Forum UNEP ini juga dihadiri oleh tokoh-tokoh global, seperti Prof. Patricia Kameri Mbote (Direktur Divisi Hukum UNEP), Azmaira Alibhai, Marit Van Den Wittenboer (Faith for Earth Coalition UNEP), Emma Cooper (Islamic Help UK), dan Zahra Ahmad (Bahu Trust UK). Mereka membahas bagaimana pendekatan berbasis nilai, tradisi, dan spiritualitas mampu mengubah pola konsumsi plastik masyarakat dunia.

Diskusi ini turut menyusun kontribusi komunitas agama dalam negosiasi INC-5.2, yang merupakan bagian dari kesepakatan internasional soal pengurangan polusi plastik.
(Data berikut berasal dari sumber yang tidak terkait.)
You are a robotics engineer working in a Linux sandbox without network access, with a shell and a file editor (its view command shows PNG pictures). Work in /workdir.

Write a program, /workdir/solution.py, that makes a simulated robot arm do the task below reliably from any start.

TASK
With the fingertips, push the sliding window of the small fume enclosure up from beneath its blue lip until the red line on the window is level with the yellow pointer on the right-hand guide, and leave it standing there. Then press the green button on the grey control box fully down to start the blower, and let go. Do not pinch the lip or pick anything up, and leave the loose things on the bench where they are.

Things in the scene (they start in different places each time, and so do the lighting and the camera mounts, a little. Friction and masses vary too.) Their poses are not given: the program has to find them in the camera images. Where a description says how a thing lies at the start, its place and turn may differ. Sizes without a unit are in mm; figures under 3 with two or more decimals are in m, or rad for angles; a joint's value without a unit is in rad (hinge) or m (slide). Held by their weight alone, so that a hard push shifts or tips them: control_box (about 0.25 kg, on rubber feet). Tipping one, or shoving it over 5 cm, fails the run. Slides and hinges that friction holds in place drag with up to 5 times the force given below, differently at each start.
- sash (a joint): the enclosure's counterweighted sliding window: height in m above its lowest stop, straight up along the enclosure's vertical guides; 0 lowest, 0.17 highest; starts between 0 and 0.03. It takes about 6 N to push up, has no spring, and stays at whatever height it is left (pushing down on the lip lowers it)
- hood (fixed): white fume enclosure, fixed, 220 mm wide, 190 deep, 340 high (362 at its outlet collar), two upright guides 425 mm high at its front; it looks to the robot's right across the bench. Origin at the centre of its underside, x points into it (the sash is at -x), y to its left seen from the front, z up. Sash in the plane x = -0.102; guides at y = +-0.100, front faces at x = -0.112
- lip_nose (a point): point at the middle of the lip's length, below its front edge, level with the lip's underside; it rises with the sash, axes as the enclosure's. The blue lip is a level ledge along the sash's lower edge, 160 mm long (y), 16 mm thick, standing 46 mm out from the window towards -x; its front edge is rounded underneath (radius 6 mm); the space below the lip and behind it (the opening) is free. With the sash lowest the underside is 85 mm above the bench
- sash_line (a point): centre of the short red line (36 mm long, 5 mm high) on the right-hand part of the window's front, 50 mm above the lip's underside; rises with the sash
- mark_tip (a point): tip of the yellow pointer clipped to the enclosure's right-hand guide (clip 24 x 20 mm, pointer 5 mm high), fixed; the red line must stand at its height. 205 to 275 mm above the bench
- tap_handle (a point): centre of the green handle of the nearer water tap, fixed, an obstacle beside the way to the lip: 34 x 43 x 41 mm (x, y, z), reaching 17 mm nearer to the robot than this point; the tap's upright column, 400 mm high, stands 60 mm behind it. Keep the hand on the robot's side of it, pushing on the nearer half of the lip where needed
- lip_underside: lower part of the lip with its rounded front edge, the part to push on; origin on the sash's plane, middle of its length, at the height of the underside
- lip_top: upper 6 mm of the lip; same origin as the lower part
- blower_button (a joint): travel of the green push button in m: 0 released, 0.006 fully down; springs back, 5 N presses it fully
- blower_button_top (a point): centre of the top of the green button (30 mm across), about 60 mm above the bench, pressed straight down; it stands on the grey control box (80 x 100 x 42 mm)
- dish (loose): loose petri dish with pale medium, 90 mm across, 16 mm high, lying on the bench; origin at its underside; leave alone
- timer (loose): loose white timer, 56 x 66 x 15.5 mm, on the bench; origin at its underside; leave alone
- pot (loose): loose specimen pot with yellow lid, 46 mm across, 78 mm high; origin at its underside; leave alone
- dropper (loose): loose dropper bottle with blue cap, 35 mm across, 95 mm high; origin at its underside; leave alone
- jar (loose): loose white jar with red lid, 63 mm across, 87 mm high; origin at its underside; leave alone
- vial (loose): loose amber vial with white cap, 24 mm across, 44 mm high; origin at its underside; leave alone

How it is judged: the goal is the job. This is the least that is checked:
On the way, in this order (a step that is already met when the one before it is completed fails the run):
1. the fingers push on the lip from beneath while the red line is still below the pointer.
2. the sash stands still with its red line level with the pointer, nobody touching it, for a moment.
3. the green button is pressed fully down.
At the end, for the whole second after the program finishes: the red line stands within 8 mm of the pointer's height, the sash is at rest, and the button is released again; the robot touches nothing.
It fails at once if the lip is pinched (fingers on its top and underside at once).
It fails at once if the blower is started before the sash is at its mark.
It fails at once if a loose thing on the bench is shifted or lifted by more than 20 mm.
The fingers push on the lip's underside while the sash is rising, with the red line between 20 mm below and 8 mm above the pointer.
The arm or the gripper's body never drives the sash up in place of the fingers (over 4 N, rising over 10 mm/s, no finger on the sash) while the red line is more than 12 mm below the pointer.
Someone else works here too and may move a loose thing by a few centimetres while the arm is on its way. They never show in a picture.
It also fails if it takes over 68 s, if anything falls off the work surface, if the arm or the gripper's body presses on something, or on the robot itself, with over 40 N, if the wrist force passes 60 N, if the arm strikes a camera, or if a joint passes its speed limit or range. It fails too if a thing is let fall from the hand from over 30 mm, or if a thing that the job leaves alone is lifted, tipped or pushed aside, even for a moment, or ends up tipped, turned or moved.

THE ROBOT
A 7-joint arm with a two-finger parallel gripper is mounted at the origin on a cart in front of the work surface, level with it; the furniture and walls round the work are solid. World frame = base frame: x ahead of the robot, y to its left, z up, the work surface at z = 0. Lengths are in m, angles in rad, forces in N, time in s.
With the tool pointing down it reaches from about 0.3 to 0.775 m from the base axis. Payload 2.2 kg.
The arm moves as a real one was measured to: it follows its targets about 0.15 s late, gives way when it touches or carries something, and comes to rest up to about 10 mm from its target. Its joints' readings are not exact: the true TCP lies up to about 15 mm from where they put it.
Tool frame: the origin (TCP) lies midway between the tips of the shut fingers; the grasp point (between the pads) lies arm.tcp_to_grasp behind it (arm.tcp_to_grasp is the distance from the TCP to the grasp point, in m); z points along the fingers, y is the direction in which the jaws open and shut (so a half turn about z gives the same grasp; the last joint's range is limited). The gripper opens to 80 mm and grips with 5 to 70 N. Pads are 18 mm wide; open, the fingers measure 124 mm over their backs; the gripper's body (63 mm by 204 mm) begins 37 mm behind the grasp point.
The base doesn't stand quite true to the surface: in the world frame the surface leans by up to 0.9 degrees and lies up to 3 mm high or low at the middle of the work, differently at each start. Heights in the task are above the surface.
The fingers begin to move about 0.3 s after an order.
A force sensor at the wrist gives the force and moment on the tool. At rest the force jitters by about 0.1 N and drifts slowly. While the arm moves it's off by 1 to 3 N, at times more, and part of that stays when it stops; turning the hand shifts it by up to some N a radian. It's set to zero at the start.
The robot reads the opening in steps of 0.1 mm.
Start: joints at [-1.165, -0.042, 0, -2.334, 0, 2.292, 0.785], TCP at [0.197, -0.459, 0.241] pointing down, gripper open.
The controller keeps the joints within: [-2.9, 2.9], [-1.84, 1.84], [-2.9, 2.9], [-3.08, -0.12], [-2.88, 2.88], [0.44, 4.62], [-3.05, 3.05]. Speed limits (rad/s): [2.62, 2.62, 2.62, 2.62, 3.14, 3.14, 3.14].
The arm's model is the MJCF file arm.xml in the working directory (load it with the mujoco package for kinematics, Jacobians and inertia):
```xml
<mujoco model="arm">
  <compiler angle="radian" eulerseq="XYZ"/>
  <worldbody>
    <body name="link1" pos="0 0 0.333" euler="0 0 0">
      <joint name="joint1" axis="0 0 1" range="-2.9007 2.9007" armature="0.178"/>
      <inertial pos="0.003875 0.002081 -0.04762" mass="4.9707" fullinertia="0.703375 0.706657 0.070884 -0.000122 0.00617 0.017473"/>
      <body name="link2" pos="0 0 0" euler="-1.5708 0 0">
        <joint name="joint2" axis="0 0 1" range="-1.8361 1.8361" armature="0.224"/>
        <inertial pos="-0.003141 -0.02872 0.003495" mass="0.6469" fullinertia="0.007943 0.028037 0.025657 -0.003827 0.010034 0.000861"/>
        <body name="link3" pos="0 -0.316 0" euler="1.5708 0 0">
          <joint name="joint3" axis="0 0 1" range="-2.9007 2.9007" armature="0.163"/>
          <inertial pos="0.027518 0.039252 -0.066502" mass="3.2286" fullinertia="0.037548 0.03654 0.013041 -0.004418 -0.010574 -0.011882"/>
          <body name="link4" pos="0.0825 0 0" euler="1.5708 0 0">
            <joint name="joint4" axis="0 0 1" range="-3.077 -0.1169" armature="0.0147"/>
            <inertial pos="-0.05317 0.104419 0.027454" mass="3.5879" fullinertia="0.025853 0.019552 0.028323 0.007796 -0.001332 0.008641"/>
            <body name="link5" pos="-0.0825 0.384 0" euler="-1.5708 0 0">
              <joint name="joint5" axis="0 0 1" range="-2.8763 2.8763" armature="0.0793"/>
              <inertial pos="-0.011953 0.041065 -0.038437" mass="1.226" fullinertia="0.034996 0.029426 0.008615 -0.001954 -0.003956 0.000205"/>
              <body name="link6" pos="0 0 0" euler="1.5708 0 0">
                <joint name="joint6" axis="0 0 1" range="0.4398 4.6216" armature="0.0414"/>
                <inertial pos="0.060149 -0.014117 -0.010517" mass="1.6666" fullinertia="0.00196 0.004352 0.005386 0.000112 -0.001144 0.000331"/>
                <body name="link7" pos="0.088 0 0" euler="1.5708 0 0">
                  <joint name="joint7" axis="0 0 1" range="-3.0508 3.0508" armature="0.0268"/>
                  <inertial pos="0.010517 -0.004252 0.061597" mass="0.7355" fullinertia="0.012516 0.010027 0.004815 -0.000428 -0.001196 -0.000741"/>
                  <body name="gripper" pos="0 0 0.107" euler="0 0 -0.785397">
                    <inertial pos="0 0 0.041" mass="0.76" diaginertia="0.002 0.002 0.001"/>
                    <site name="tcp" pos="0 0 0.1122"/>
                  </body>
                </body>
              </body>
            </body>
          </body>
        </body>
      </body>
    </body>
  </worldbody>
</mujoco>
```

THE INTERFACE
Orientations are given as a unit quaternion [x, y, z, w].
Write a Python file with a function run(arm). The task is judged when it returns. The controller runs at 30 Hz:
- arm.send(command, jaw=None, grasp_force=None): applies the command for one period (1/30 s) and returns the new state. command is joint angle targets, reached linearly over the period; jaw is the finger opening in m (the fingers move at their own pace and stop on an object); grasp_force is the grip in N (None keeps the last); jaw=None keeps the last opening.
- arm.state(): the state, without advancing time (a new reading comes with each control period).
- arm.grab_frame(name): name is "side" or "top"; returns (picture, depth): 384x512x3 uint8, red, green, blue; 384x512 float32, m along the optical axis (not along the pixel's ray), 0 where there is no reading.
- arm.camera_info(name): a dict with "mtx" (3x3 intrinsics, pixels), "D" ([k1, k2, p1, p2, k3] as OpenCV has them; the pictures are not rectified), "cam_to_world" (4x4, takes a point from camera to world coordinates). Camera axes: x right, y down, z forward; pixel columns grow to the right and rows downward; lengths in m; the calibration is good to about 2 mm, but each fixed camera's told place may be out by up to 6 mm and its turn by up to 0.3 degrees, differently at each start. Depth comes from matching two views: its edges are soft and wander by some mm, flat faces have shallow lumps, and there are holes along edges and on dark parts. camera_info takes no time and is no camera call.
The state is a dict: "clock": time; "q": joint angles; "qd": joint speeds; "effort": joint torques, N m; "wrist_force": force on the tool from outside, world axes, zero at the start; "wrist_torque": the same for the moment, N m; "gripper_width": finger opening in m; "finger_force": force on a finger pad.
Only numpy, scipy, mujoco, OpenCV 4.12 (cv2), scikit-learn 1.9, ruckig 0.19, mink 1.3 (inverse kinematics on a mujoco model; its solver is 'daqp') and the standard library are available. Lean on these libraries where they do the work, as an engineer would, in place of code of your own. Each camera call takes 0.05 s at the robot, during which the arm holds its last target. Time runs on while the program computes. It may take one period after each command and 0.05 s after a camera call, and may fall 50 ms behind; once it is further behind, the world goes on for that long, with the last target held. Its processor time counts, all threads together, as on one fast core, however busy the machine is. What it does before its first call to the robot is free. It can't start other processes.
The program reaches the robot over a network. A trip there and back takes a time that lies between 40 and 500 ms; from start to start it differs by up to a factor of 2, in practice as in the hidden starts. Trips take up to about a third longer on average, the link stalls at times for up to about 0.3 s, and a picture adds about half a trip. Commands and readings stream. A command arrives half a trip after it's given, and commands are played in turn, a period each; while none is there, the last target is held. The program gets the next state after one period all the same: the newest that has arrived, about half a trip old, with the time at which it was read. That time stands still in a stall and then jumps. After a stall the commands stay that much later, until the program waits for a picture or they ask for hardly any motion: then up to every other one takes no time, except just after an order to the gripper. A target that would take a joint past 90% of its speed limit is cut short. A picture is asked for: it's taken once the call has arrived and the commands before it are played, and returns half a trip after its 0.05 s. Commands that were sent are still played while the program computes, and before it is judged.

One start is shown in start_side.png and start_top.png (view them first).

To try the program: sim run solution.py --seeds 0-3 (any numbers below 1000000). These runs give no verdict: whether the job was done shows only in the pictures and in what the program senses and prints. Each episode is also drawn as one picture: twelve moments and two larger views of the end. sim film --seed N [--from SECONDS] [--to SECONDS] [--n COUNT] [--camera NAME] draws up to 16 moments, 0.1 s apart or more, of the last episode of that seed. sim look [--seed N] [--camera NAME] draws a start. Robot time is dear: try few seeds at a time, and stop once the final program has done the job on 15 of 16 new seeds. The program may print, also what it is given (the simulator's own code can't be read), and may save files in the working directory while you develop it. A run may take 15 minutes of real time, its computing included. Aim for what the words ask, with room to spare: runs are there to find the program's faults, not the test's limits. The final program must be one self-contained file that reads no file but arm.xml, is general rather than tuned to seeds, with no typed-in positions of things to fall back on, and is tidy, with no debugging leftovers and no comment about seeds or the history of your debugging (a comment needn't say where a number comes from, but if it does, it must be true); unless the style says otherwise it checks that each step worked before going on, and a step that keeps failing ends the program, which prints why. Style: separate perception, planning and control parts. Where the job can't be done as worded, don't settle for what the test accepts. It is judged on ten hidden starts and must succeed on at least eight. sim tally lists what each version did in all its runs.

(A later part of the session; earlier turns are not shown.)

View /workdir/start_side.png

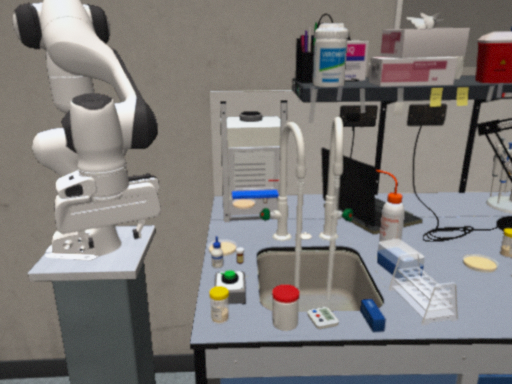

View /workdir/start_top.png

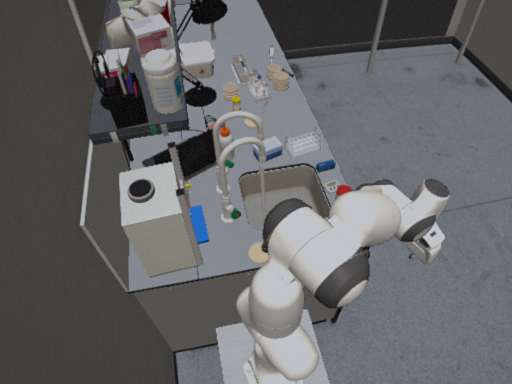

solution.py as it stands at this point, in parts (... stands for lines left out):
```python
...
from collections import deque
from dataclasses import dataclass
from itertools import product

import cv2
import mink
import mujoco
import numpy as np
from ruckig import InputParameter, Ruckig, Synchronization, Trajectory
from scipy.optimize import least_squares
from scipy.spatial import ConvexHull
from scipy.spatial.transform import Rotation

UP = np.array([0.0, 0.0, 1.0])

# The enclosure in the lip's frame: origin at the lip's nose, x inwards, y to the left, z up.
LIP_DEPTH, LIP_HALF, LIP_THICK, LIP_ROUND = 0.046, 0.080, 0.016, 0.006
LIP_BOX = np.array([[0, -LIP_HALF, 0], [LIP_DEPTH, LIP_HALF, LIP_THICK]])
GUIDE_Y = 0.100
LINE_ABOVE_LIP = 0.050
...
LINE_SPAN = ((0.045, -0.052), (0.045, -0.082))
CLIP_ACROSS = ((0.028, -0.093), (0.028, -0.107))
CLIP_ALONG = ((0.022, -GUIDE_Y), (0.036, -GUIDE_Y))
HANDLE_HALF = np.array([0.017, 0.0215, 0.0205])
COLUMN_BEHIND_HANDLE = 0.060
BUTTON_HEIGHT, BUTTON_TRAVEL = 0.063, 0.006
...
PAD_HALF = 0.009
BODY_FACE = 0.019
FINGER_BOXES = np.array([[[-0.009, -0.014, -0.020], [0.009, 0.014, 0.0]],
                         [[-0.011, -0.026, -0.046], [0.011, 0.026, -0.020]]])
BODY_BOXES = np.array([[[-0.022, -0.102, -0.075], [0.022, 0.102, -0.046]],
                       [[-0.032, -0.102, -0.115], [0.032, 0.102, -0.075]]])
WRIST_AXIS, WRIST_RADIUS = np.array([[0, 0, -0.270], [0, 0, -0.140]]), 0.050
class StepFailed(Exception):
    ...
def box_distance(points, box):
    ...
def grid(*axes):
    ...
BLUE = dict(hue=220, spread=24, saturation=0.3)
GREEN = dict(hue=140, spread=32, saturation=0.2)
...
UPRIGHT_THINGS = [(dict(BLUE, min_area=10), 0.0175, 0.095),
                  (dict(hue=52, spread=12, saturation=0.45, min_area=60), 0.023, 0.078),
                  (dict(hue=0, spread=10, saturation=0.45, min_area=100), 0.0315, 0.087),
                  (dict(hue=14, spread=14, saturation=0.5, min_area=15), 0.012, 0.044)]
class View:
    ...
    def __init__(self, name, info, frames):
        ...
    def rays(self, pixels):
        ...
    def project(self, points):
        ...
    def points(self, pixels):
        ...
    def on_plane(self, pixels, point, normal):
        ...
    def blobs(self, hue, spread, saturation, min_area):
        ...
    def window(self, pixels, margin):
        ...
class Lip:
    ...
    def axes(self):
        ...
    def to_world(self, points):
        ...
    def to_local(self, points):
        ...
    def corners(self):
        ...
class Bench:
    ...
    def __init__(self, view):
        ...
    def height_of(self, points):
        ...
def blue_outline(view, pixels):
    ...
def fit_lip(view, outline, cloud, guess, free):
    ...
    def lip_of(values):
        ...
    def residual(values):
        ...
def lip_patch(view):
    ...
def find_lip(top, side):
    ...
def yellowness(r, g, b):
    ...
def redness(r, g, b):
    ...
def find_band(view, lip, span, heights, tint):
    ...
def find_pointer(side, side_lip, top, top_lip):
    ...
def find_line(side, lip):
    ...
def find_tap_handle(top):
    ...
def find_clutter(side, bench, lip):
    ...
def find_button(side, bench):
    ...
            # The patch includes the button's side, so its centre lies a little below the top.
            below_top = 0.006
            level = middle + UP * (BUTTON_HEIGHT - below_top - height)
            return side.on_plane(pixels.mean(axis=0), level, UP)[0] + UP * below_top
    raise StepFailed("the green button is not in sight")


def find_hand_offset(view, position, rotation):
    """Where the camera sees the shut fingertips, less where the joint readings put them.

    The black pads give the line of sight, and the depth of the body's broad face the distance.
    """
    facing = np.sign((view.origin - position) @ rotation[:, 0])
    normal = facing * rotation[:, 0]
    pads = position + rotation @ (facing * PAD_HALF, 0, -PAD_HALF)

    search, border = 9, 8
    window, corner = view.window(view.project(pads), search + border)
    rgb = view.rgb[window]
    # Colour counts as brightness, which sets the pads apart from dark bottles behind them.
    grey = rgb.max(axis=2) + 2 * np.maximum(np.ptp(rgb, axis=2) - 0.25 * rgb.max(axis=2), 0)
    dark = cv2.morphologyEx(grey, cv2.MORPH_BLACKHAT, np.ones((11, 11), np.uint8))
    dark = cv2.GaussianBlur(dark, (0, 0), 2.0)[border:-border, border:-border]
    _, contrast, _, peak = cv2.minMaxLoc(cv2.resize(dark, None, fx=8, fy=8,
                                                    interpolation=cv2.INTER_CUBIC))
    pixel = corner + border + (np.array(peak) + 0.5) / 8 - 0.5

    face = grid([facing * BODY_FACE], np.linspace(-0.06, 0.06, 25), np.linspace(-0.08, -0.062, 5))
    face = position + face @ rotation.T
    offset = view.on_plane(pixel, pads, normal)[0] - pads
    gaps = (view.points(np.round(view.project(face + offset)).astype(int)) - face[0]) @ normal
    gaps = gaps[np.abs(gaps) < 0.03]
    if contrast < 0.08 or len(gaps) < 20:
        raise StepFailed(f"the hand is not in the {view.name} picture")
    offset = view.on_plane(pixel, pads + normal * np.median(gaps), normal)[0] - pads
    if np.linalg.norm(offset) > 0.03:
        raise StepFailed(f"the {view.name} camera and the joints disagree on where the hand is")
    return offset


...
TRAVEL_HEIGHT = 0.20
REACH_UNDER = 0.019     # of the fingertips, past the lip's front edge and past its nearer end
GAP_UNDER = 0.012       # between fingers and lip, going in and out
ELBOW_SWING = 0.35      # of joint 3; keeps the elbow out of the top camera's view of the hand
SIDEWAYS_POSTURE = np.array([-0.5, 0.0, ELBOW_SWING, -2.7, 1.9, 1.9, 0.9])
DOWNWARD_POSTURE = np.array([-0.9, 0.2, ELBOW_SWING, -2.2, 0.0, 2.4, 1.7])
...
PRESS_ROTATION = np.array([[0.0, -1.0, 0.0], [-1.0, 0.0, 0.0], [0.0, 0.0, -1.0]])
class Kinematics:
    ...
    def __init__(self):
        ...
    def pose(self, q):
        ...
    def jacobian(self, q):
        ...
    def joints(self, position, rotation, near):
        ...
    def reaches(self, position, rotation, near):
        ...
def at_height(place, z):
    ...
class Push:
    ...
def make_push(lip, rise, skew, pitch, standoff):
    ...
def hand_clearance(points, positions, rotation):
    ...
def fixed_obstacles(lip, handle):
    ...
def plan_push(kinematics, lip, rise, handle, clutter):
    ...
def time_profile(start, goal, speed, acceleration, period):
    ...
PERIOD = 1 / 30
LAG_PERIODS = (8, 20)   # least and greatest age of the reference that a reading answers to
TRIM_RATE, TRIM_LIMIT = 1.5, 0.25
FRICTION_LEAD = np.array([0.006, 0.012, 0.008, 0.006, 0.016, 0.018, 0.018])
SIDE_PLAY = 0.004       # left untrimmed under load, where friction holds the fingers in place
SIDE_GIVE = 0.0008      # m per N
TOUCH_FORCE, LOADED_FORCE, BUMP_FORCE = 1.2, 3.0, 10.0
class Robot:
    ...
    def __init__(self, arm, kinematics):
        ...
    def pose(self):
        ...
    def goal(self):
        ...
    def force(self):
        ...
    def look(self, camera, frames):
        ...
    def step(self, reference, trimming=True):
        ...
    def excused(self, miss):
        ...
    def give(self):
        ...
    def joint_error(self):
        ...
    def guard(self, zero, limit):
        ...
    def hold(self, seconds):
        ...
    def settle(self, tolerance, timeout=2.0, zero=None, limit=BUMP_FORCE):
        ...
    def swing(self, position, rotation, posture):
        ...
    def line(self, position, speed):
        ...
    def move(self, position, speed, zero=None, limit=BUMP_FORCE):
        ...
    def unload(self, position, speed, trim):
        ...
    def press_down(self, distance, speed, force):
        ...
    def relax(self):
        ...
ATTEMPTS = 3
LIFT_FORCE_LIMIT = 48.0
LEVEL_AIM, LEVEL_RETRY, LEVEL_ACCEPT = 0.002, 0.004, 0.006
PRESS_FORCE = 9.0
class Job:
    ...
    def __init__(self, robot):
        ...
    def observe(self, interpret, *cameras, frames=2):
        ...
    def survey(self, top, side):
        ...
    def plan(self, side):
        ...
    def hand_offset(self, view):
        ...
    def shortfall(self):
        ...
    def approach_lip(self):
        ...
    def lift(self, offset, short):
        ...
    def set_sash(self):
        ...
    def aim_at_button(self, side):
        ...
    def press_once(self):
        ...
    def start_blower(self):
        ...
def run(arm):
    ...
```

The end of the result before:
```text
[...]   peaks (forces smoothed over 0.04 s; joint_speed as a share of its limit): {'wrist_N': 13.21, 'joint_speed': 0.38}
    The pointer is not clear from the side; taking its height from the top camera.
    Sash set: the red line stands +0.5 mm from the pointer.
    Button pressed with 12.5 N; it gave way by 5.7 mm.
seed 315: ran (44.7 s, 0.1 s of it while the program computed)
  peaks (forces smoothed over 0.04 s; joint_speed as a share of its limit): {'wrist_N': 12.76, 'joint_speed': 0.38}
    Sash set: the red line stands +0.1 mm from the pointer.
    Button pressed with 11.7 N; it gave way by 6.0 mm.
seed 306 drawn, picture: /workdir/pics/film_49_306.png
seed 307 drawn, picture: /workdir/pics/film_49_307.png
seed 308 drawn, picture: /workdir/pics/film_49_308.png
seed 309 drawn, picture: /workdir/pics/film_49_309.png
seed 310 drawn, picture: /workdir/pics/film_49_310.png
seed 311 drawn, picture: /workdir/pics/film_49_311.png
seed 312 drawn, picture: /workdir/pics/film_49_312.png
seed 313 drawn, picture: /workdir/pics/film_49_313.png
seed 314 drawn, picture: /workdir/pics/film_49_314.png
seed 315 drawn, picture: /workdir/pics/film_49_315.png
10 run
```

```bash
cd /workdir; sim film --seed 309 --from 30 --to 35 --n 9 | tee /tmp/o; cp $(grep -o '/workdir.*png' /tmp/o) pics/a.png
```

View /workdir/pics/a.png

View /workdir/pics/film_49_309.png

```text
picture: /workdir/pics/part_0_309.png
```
Topik lain yang diangkat mencakup edukasi tentang siklus hidup plastik, integrasi pesan lingkungan ke dalam praktik keagamaan, dan pembentukan koalisi lintas iman untuk menekan penggunaan plastik global.

Fakta mengejutkan turut diungkap: rata-rata manusia saat ini mengonsumsi lima gram mikroplastik per minggu setara dengan ukuran satu kartu ATM. Bahkan, partikel nano plastik telah ditemukan bisa menembus sawar darah-otak dan berpotensi menyebabkan kanker serta gangguan hormon.

Hayu Prabowo juga mengingatkan bahwa fatwa MUI No. 47 Tahun 2014 telah menyatakan bahwa membuang sampah sembarangan dan menyia-nyiakan sumber daya adalah tindakan yang haram. Ini, menurutnya, bisa menjadi landasan teologis yang kuat bagi gerakan hijau berbasis agama.

UNEP sendiri menilai situasi plastik saat ini telah mencapai tahap darurat. Mikroplastik ditemukan dalam hampir semua sampel garam meja yang diuji, menandakan betapa krisis ini telah merambah hingga ke ranah konsumsi harian.

Memanfaatkan momentum Hari Lingkungan Hidup Sedunia 2025 bertema “Hentikan Polusi Plastik”, forum ini menyerukan perlunya membangun solidaritas lintas keyakinan sebagai bentuk tanggung jawab bersama umat manusia terhadap alam.

“Melindungi lingkungan bukan sekadar aktivitas sosial, tapi ibadah jangka panjang. Pahalanya terus mengalir selama bumi ini masih ada,” pungkas Hayu Prabowo, menutup ajakan kolektif untuk menjadikan tempat ibadah sebagai benteng pertahanan terakhir dari krisis plastik global.